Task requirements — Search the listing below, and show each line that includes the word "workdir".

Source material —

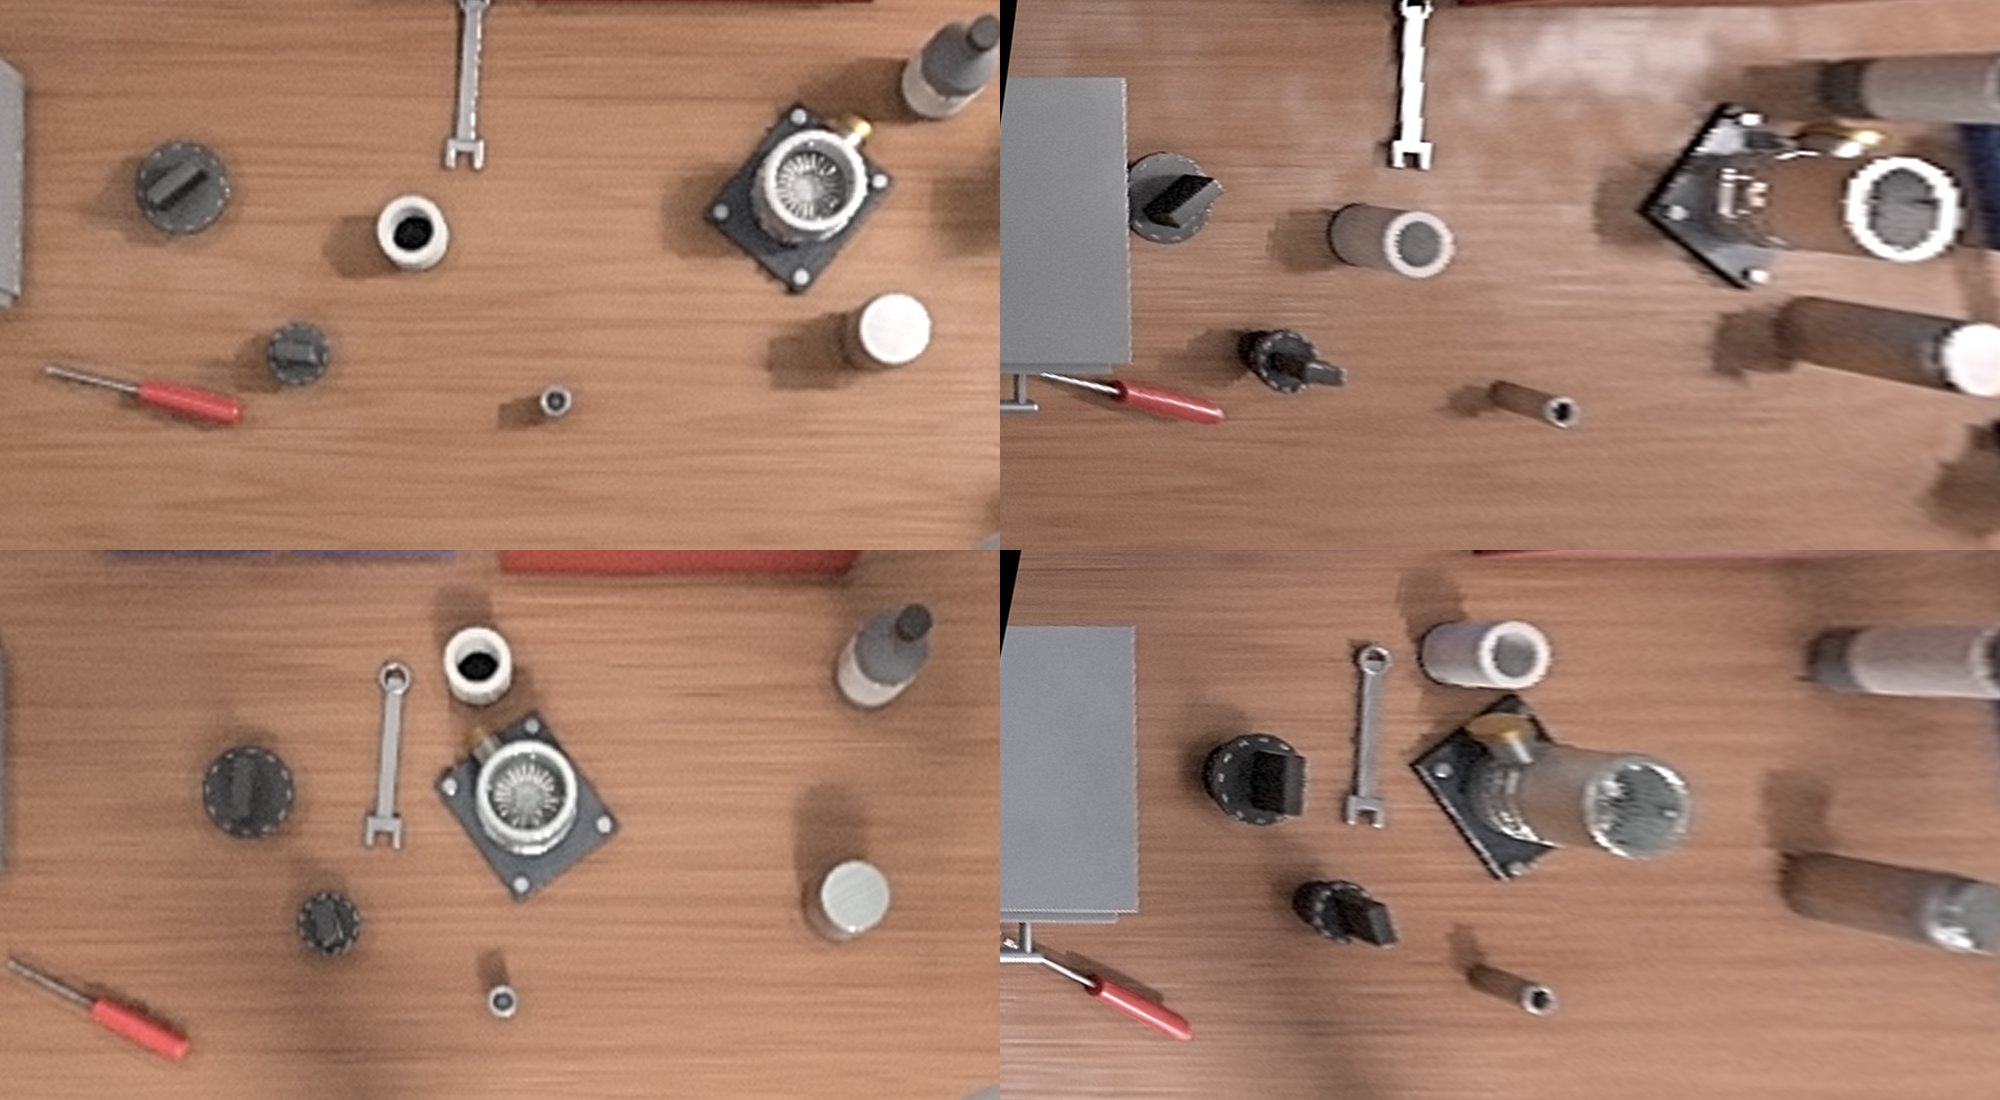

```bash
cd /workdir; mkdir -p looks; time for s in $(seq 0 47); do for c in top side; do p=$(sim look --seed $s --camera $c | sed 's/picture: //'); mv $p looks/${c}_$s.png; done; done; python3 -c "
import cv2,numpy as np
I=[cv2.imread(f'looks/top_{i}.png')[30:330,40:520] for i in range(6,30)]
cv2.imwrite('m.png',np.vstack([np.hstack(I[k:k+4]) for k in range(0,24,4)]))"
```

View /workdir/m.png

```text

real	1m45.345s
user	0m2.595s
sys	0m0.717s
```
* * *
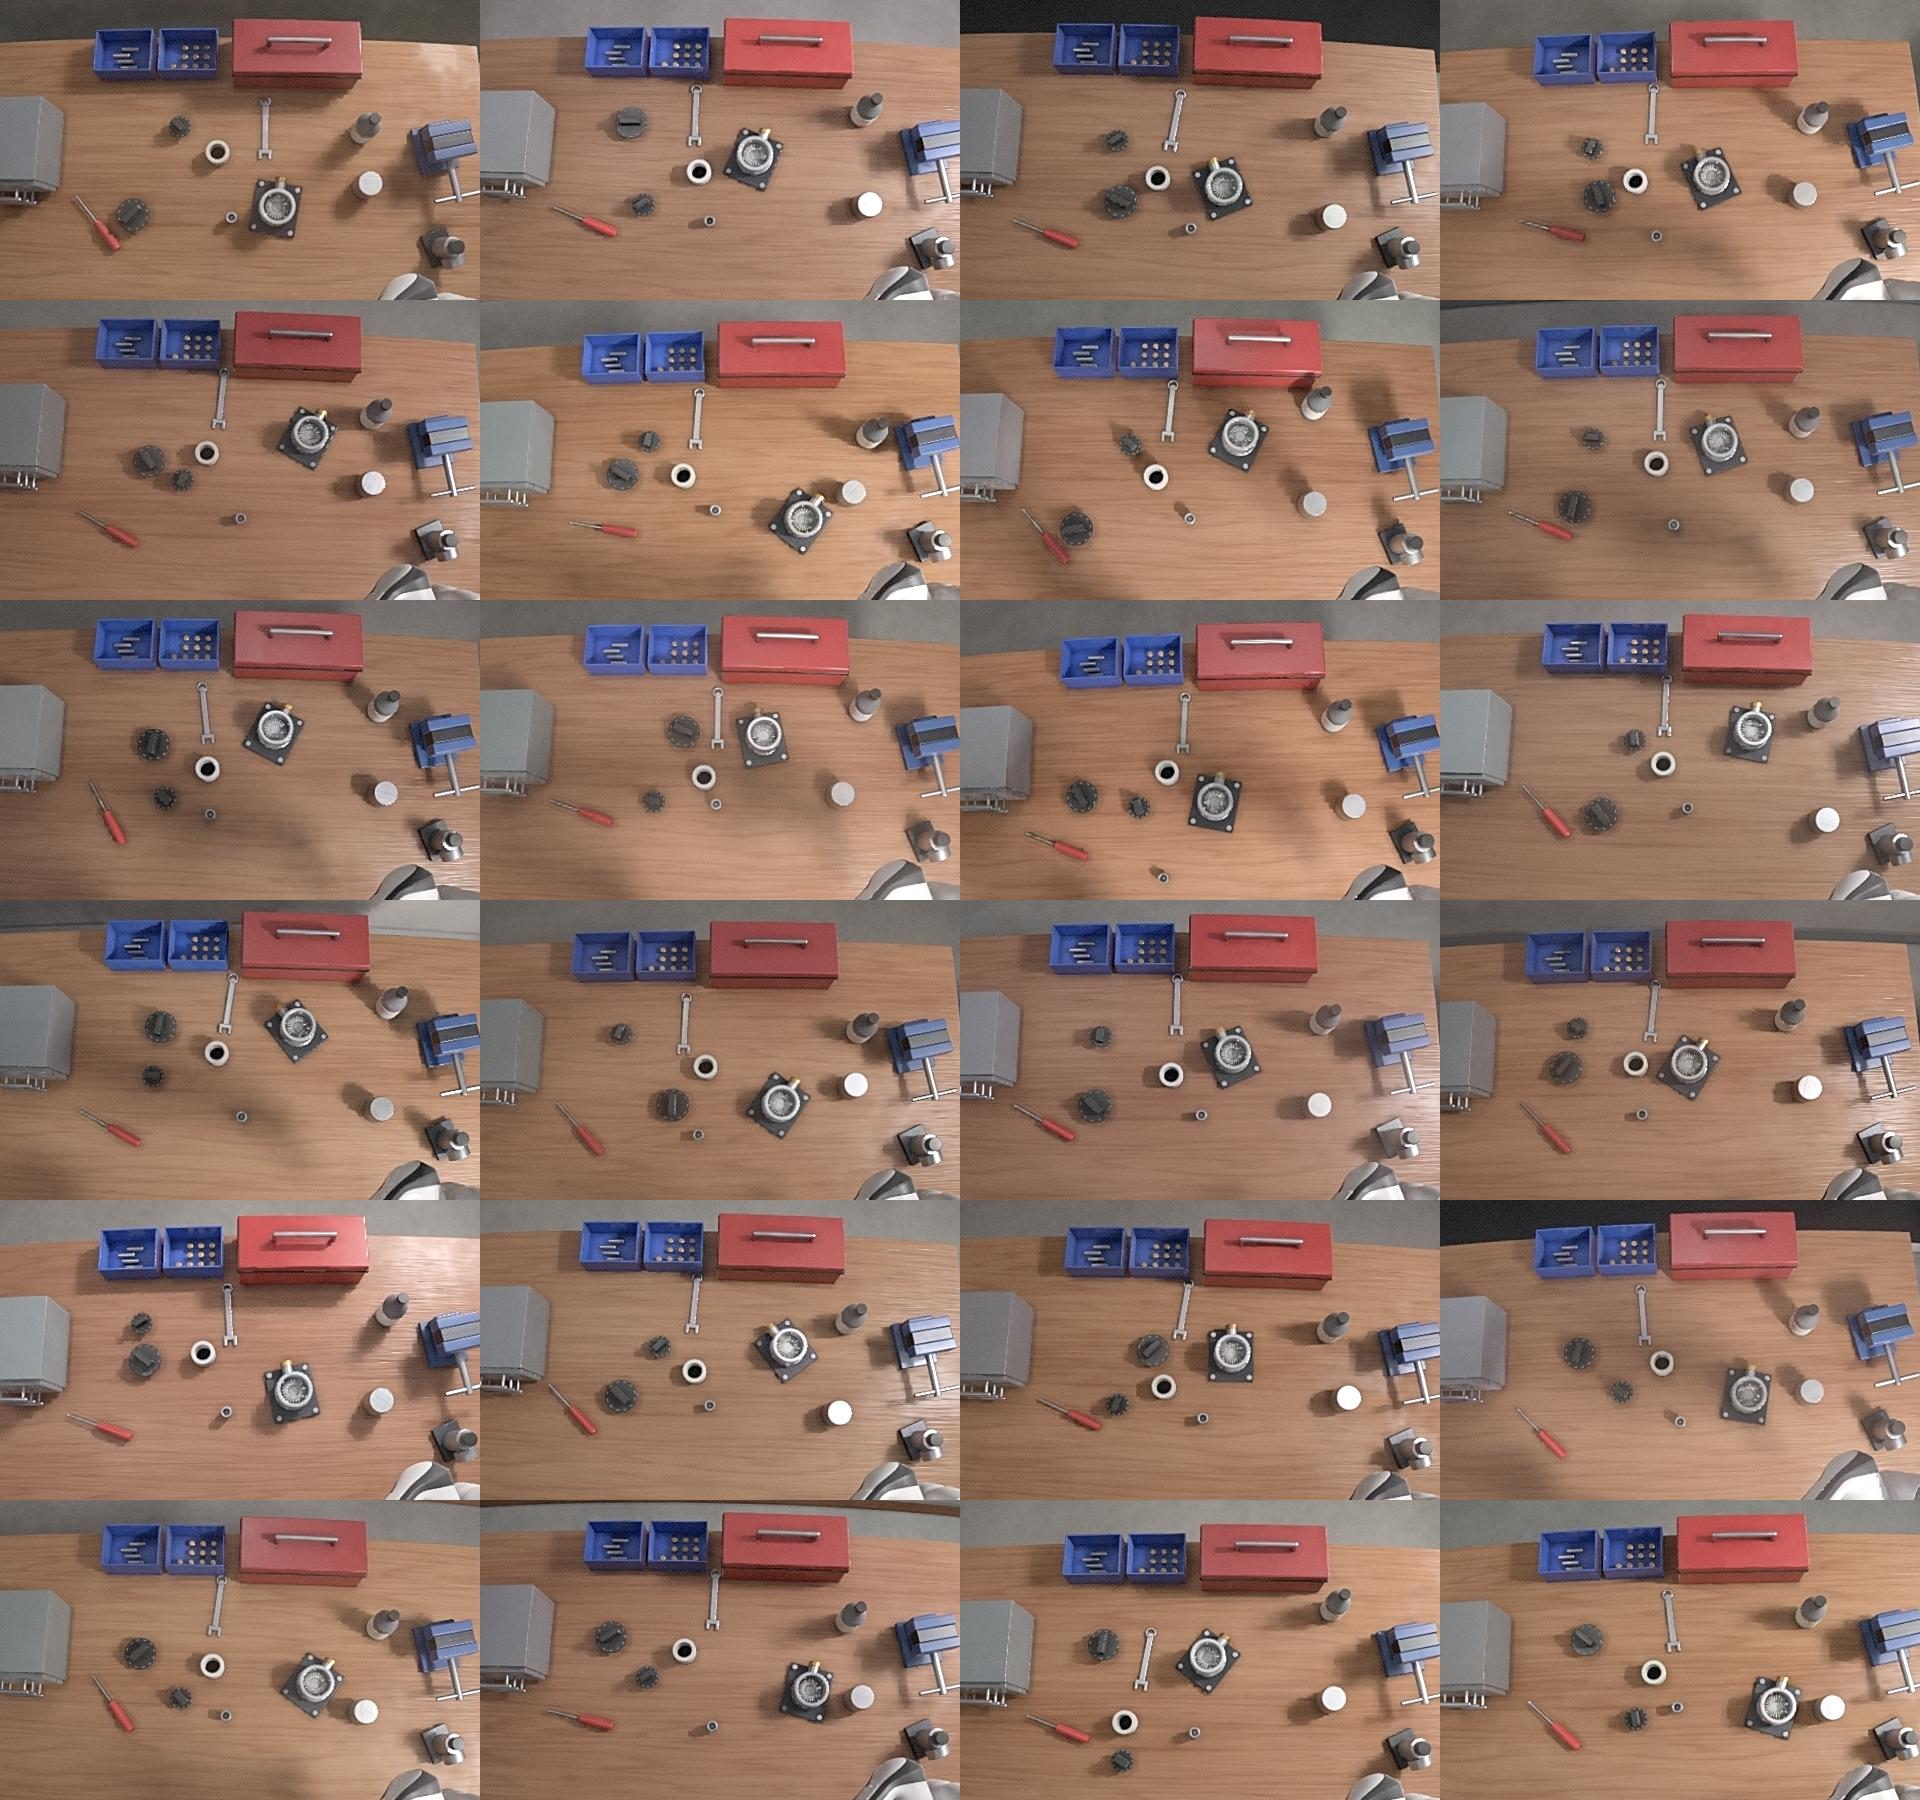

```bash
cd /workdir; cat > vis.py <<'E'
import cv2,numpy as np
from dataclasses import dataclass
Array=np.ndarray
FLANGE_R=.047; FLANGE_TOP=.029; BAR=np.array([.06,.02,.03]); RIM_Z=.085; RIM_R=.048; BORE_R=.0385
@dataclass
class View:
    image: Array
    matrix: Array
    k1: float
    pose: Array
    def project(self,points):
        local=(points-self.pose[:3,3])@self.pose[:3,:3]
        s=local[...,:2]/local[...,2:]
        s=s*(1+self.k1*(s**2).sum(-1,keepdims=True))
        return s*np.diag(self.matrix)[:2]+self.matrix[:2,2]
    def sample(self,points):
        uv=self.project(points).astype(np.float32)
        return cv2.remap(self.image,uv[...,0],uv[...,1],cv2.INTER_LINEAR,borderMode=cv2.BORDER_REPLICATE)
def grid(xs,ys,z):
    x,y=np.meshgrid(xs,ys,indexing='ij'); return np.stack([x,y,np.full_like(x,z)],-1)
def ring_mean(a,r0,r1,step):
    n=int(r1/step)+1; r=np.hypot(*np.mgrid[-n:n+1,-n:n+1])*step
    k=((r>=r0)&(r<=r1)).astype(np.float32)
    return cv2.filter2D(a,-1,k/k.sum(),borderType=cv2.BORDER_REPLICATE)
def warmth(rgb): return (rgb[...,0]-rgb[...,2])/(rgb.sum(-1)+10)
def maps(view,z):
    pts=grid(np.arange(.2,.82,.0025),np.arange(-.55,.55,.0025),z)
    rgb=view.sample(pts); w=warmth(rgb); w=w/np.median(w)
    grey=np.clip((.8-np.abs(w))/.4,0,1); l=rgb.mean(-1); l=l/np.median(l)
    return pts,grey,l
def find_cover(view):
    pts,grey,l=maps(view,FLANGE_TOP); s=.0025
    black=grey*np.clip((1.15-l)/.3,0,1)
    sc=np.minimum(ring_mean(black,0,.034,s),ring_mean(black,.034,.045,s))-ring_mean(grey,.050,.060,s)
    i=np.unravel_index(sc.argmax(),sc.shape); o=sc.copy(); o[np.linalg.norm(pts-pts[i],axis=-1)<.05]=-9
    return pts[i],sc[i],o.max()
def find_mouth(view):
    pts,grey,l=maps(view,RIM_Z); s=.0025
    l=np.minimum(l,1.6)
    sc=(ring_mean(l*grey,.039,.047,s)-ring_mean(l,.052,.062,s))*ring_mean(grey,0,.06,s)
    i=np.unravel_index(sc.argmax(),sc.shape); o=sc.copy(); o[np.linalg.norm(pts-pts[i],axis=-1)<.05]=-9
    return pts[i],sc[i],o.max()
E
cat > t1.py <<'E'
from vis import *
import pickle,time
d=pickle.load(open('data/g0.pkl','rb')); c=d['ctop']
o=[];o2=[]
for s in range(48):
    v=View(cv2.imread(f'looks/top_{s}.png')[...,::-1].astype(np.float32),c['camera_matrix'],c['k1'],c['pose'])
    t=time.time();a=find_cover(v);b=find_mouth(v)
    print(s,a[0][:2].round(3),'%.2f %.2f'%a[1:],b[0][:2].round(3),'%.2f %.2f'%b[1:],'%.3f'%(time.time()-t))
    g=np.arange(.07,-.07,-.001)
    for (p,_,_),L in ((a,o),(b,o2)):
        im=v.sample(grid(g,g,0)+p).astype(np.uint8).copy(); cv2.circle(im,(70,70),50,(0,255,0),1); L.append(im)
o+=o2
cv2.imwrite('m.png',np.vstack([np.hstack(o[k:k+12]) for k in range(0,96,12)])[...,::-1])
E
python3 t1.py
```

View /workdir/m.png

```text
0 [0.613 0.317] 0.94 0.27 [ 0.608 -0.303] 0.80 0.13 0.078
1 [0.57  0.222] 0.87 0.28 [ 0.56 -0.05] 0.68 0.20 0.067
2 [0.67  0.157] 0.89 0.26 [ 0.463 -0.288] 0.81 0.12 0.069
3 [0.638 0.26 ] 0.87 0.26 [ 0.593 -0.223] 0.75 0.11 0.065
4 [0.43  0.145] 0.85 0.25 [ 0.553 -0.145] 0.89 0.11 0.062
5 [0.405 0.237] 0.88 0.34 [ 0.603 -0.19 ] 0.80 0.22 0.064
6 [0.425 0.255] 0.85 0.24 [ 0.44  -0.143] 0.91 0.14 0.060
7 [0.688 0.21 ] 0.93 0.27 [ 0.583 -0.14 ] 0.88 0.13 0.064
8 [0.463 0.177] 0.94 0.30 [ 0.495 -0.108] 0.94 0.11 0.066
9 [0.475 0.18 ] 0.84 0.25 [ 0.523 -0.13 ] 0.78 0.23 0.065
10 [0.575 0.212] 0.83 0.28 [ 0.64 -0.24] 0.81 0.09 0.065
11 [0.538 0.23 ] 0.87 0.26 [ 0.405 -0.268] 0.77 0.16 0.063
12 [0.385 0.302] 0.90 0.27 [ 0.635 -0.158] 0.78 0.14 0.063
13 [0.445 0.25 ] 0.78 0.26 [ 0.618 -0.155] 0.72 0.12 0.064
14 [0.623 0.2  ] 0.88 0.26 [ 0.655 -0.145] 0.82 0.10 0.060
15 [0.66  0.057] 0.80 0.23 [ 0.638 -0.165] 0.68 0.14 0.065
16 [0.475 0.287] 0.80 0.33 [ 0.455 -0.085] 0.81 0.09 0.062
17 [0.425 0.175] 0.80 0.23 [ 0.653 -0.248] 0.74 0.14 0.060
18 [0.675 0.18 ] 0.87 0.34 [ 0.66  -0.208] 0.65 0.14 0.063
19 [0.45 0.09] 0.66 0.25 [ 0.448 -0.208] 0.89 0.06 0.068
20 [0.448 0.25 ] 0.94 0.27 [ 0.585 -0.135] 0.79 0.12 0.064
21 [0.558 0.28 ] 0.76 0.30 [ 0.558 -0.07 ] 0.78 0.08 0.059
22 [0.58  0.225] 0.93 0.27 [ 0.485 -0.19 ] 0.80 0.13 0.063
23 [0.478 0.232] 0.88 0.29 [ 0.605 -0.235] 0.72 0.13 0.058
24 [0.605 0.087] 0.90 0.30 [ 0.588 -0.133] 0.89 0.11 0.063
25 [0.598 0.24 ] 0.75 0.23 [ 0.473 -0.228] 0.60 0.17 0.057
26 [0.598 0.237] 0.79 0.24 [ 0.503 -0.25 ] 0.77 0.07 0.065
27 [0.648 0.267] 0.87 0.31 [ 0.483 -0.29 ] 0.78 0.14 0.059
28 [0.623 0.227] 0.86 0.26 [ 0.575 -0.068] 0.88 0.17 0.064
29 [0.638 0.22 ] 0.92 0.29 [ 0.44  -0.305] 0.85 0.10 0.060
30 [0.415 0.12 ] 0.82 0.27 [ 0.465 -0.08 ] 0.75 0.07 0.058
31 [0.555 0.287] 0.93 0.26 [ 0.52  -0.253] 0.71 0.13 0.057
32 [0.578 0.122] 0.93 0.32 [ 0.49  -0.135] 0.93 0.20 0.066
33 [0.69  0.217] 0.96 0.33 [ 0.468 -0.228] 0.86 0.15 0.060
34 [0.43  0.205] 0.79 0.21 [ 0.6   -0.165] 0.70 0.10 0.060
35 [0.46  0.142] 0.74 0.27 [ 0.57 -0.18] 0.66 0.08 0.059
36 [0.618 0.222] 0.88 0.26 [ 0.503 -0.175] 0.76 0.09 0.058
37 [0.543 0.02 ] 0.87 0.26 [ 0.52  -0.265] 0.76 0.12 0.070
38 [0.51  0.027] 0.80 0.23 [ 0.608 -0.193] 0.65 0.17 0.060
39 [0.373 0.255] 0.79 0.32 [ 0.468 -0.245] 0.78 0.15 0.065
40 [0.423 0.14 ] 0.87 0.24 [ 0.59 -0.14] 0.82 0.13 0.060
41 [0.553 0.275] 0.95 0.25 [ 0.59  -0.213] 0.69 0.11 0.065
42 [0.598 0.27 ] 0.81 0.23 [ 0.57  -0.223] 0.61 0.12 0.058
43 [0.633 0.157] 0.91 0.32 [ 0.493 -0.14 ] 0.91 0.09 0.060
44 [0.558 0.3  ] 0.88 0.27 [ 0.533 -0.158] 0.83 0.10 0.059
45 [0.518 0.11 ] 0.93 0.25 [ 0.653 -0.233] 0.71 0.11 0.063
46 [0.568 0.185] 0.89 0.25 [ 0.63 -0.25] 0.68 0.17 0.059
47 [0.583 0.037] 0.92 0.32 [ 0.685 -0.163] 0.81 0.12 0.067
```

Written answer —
cd /workdir; mkdir -p looks; time for s in $(seq 0 47); do for c in top side; do p=$(sim look --seed $s --camera $c | sed 's/picture: //'); mv $p looks/${c}_$s.png; done; done; python3 -c "
View /workdir/m.png
cd /workdir; cat > vis.py <<'E'
View /workdir/m.png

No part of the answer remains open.